Saturday, October 11, 2014

Mimi-Mona Poetry: I Knew That



                                            ©I Knew That
                               Mimi Wolske
                                         October 2014



By winter, will she have forgotten my hair is white now?
I forgot her birthday
                                    Again.
Late is okay she said.
Funny how guilt works like a roadmap
Where all the cities are sleep...or less.
And the car I was driving caught on fire
I'd like to say;
But that'd be dramatic,
                                    That'd be hyperbole.
Am I not too old for that? I'm too old for some things.
I have become an origami version of myself...
Still mobile but a lot stiffer in the joints.
Loneliness cannot be cured by recognizing it;
I know that.
In a vague sense, I also know
I'm totally open to that being false.
Hey, if you don't want to die in a metaphor,
You can't live in a metaphor.
Why is it the moon refuses to take my midnight calls?
What?

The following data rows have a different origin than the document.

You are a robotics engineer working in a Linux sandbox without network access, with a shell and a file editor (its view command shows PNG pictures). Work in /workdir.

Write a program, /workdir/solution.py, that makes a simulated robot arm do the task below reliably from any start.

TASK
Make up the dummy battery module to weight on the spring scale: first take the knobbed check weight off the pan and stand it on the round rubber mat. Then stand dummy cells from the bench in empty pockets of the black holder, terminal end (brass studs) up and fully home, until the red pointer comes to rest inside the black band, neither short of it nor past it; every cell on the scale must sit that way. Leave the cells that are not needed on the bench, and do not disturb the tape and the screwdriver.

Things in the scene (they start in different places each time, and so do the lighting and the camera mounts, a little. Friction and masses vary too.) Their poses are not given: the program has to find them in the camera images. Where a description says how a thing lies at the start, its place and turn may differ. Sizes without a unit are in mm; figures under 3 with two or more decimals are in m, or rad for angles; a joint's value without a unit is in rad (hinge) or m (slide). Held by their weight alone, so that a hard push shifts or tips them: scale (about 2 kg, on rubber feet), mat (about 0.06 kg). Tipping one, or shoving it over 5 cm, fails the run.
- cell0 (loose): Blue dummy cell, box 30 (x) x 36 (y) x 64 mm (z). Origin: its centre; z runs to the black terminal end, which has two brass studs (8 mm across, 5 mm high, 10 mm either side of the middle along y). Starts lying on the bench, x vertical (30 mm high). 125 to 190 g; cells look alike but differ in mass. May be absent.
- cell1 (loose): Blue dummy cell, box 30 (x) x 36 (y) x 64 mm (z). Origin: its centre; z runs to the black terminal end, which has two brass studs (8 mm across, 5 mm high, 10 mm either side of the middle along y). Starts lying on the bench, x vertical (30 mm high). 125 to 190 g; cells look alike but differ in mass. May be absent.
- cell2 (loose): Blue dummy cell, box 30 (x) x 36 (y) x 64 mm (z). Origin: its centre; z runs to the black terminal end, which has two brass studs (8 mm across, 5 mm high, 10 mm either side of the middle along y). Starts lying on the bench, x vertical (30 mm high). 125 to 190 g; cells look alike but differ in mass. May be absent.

You expected a reward for not softening
In the arms of women you do not care about?
It's answering machine says on Monday.
                                    Tuesday: You get nothing for nothing.
By Wednesday you're ready to throw your phones
Off the top of Mount Columbia,
                                    And pray for ice,
But, with her, this could be the sort of life
Where things get smoothed over,
And you know that.
Dammit! I knew that, too.
I knew that like I know how to pant and gasp
In the middle of the morning
With the winter sun freezing my skin like caught salmon.
And so I start again.
A big part of my heart belongs to her, in Arizona,
                                    And it's like I am made of lungs
Hyperventilating to share the same air
And to meditate on her.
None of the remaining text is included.